Здесь, в промозглых склепах, спали сьельсины, зависшие между двоичными ударами пульса, словно вурдалаки в ожидании кровавой луны, когда можно будет восстать из мертвых и снова напиться человеческой крови. Выжившие с разбившегося на Эмеше корабля. Всего одиннадцать. Скрестив руки на груди, чтобы согреться, я прошел вдоль капсул, углубляясь в кубикулу. Воздух стал еще морознее. На каждой капсуле были написаны имена: Этанитари, Оанаторо, Сватаром, Танаран. У яслей Танарана я задержался, пощупал пальцами заледенелую поверхность. Их командир. Какой-то жрец, насколько я мог судить, или, по крайней мере, нобиль. В ясли он улегся добровольно, согласившись с моим планом.
– Почти добрались, – произнес я, представляя, что существо может меня слышать, и отвернулся.
Где же капитан Азхар? Хлыст уже должен был сообщить ей о моем возвращении. Лампочки на яслях успокаивали приятным голубоватым светом. Никаких проблем.
– Скоро будете дома, – добавил я.
– Вы все еще в это верите?
Я едва не подскочил как ужаленный, а обернувшись, увидел женщину, но не ту, которую ожидал. Передо мной стояла Валка Ондерра Вхад Эдда. Вопреки всему, что мы пережили после Эмеша – и отчасти из-за этого, – мне снова стало больно при одном только взгляде на нее. Тонкая, бледная, словно вырезанная из хрусталя, с проницательными глазами. Не подумайте, я не хочу сказать, что она была хрупкой. Скорее наоборот – при встрече она могла вас ранить. Со мной это случалось всякий раз.

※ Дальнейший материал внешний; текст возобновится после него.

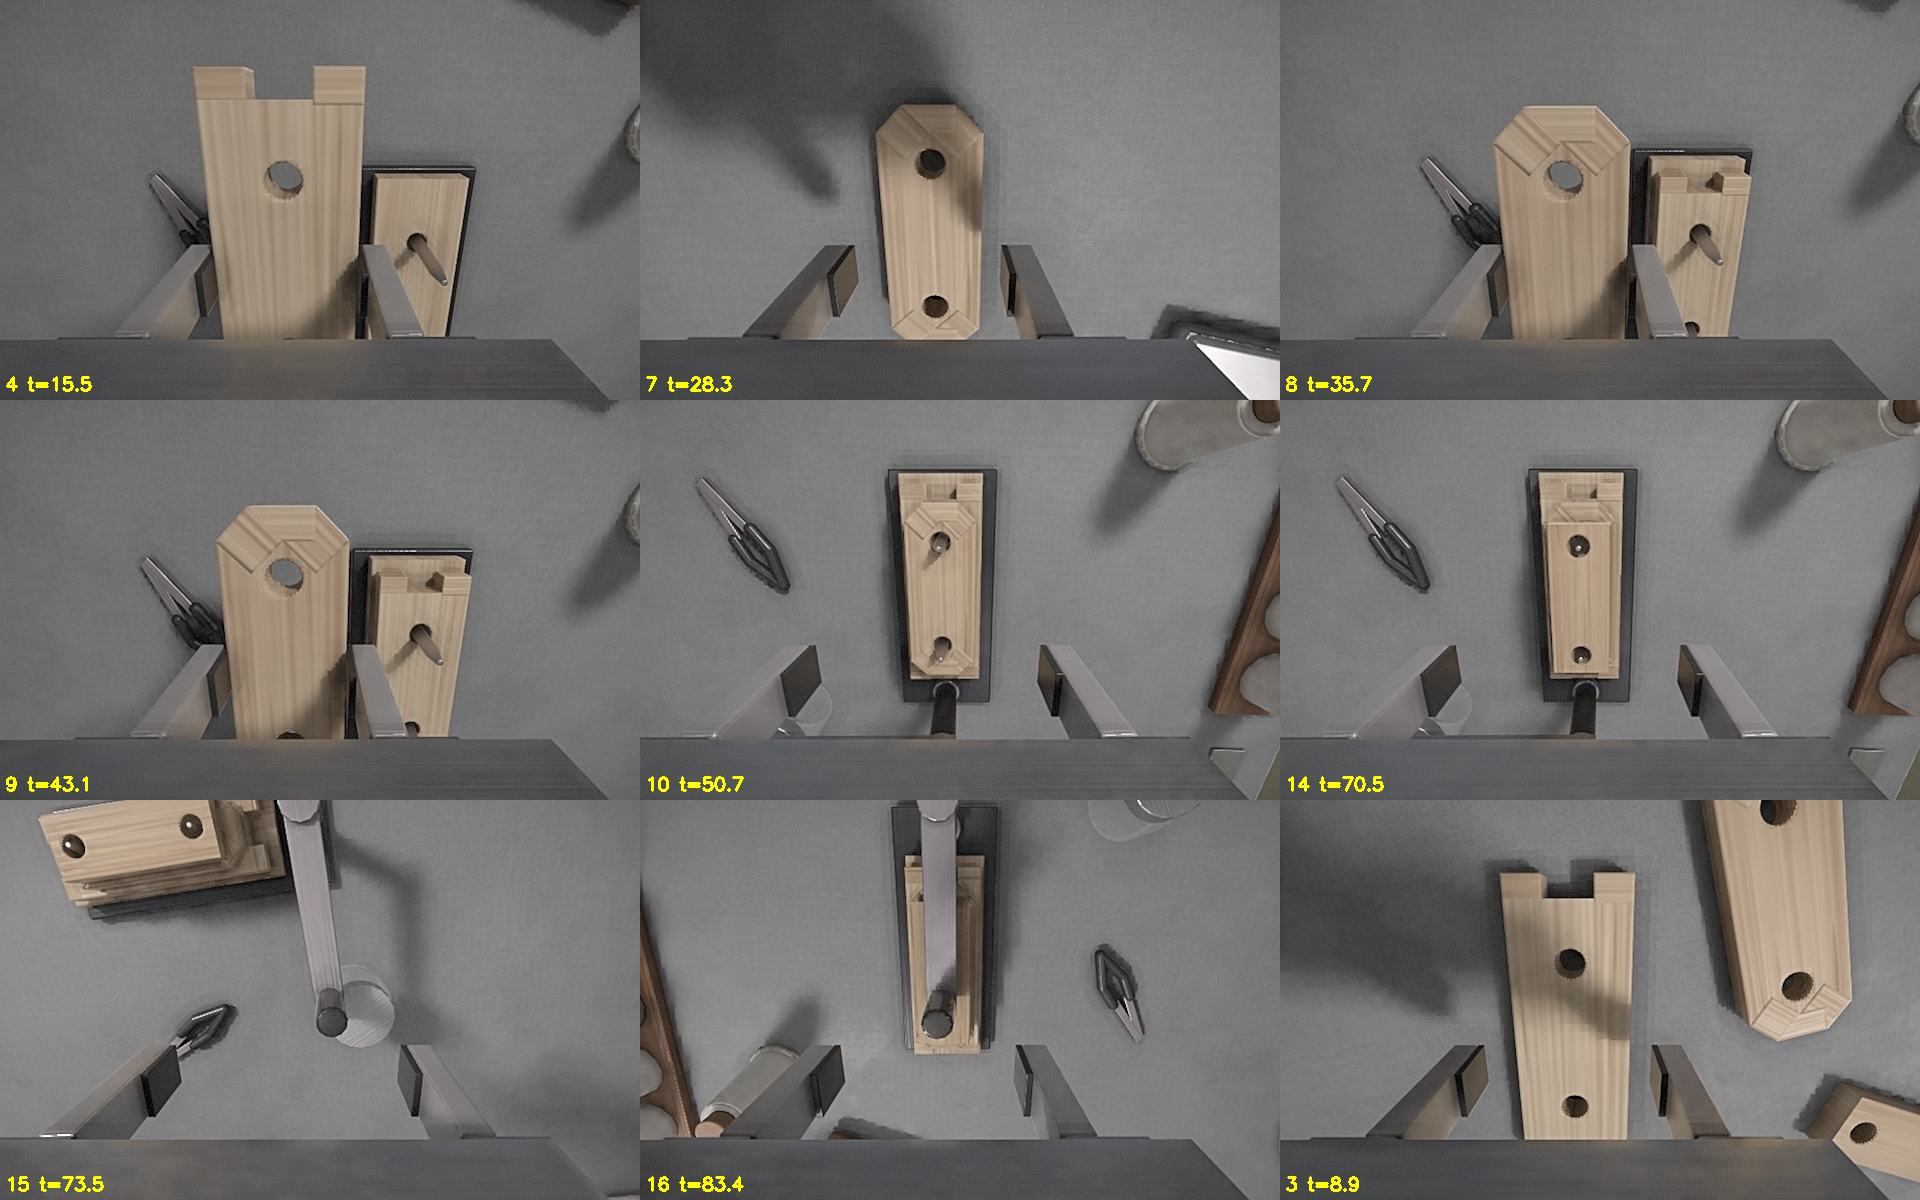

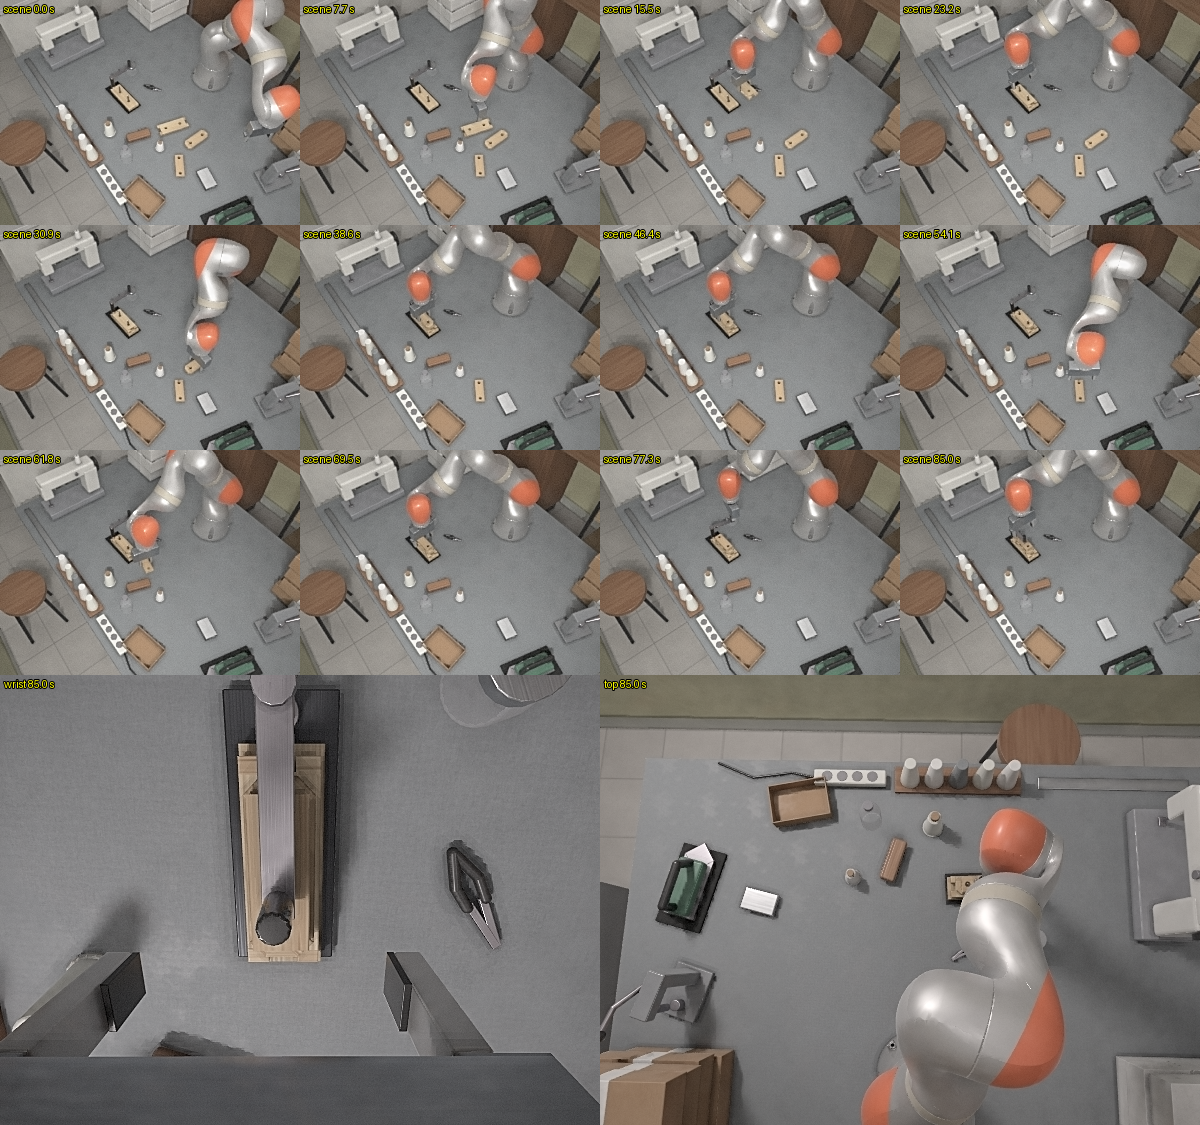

Она была тавросианкой, потомком древних траватскаров, бежавших из нордских колоний на Ганимеде. Косторезы, формировавшие генетический код, создали ее похожей на Афину Палладу. Высокая, прекрасная, суровая. Ее темно-рыжие волосы казались черными, как мои, и эта чернота до красных на свету, огненных проблесков контрастировала с морозной белизной кожи.

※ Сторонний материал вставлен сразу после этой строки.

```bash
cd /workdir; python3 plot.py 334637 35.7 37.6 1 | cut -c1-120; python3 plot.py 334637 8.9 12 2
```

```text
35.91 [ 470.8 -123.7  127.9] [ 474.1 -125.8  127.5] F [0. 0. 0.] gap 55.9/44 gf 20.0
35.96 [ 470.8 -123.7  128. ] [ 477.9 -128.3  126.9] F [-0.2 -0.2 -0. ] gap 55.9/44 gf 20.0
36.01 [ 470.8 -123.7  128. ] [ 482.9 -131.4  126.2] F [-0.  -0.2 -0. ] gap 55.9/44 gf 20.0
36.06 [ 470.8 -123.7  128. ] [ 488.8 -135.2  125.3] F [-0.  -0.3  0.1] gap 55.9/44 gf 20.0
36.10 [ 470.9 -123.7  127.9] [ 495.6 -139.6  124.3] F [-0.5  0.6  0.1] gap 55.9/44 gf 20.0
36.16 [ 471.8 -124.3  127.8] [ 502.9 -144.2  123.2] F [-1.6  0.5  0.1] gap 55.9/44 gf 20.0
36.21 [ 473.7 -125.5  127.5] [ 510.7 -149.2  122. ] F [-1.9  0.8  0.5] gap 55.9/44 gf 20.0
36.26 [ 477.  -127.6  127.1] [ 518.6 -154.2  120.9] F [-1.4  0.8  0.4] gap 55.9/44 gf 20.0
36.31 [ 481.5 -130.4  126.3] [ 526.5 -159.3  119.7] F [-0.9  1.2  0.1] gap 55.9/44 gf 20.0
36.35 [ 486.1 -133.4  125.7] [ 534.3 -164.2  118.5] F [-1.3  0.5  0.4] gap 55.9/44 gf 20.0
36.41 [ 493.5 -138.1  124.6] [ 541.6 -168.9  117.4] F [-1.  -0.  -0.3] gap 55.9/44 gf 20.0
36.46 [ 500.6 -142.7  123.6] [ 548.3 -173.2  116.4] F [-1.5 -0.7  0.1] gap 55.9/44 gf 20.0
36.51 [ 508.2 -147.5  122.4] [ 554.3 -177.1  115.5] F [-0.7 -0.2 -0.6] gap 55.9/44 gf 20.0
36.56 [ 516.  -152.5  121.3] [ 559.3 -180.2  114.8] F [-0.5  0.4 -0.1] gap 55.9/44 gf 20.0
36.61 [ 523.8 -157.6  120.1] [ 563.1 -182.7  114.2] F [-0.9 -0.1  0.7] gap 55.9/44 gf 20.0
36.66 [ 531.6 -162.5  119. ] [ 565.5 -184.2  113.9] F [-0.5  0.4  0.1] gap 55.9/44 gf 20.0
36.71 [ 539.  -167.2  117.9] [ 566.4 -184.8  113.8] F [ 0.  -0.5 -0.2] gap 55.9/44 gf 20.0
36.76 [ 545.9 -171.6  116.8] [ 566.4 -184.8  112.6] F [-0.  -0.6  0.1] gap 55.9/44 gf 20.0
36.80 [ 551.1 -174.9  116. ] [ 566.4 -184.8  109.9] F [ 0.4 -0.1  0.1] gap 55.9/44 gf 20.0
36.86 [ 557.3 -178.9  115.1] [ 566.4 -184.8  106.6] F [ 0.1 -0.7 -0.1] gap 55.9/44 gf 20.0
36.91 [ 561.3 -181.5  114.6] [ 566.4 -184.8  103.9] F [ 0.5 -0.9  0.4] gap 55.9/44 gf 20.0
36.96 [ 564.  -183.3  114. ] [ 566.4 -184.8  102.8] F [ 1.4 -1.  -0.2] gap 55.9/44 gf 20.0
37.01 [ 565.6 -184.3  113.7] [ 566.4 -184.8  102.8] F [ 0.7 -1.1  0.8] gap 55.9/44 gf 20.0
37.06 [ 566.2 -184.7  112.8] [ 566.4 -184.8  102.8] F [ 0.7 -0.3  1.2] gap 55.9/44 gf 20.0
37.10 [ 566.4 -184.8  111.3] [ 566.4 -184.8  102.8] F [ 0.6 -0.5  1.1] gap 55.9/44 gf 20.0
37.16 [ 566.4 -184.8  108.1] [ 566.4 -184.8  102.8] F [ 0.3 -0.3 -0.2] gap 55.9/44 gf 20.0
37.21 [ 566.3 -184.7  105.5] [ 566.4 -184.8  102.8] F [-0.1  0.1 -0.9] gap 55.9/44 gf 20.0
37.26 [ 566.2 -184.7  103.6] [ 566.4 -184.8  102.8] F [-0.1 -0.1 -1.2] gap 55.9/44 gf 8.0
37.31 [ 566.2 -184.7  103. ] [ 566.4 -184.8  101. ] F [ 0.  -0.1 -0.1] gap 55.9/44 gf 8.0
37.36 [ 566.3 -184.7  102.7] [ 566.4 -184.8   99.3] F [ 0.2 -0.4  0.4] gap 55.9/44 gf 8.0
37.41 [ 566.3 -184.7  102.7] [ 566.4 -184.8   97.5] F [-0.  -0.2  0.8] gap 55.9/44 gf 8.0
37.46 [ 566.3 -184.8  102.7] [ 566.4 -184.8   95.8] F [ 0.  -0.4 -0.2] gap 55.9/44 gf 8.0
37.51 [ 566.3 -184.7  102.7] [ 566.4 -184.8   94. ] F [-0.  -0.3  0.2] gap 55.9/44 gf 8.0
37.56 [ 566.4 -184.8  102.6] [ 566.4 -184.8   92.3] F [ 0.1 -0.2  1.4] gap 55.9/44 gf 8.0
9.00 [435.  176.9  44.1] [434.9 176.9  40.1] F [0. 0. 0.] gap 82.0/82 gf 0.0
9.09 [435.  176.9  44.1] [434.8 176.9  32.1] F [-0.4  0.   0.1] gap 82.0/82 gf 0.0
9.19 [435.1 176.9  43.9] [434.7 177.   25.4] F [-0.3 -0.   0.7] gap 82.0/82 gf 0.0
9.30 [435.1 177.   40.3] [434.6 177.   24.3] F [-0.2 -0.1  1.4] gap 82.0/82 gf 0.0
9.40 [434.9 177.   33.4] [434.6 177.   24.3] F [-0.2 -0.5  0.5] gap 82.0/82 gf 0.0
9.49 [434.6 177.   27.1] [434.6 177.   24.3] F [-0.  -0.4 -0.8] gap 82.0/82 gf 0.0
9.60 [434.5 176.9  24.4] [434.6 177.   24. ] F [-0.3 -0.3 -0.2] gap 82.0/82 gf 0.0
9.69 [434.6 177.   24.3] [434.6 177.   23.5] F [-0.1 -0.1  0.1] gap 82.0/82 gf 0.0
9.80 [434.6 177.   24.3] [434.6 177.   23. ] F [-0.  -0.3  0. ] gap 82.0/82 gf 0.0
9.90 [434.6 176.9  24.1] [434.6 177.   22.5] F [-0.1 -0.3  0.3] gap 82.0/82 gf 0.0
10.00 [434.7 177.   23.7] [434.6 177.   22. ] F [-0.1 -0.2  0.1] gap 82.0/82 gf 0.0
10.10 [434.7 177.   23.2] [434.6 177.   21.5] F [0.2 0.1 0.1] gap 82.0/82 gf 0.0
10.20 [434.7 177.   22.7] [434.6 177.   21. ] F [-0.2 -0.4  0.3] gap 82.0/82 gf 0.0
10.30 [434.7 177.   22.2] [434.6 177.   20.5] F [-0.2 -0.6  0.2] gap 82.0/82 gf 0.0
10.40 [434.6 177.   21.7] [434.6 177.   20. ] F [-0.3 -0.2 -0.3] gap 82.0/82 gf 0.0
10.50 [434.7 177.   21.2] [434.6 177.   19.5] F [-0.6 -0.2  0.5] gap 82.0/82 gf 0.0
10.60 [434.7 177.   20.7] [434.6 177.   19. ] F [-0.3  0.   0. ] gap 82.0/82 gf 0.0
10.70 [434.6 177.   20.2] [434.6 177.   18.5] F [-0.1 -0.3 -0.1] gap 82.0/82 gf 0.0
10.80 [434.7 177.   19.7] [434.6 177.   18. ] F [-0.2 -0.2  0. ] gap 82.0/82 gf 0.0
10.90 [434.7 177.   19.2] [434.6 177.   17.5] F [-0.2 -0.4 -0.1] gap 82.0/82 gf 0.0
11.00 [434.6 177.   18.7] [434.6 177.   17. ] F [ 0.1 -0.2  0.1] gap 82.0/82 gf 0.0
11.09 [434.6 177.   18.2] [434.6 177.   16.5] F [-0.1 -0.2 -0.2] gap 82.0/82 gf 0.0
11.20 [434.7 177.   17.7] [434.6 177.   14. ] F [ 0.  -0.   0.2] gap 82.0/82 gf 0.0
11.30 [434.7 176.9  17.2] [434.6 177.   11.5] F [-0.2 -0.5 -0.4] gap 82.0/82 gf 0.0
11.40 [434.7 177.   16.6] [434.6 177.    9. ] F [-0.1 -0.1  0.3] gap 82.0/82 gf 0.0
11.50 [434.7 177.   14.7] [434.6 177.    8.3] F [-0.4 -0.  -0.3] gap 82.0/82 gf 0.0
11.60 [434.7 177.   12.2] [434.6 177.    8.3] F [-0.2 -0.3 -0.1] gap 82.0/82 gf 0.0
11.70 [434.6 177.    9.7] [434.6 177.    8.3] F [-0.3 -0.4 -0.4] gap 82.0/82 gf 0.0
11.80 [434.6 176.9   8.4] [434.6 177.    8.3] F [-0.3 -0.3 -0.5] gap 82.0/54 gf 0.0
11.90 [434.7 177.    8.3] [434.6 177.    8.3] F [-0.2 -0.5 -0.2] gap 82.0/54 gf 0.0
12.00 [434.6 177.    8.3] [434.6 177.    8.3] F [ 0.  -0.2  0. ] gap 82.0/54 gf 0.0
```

– Я в этом совсем не уверена, – сказала она с улыбкой, но ее золотистые глаза остались холодны.
Потерев ладони, чтобы согреться, я подошел к ней:
– И вы туда же…
– Простите?
Брови Валки вспорхнули в изумлении.
– Я только что говорил с Лином. Он по-прежнему считает, что мы попусту тратим время.
– А-а…
Казалось, она не ощущала холода, хотя была одета всего лишь в брюки и длинную рубашку с изображением черепов и какой-то тавросианской надписью.
Заправив густую прядь волос за ухо, она сказала:
– Адриан, по-моему, он прав.
Поджав губы, я прошел мимо нее в коридор. Внутри «Бальмунга» было темнее, чем на «Фараоне», – кругом черная глазурь и отполированная латунь. Соларианский стиль. Этот в прошлом имперский эсминец в какой-то степени все еще оставался таковым. Он был гораздо старше двух других кораблей Красного отряда.
Валка последовала за мной.
– Мне нужно продолжать исследования, – сказала она. – Я хочу поговорить со сьельсинами, а Лин не позволяет их будить.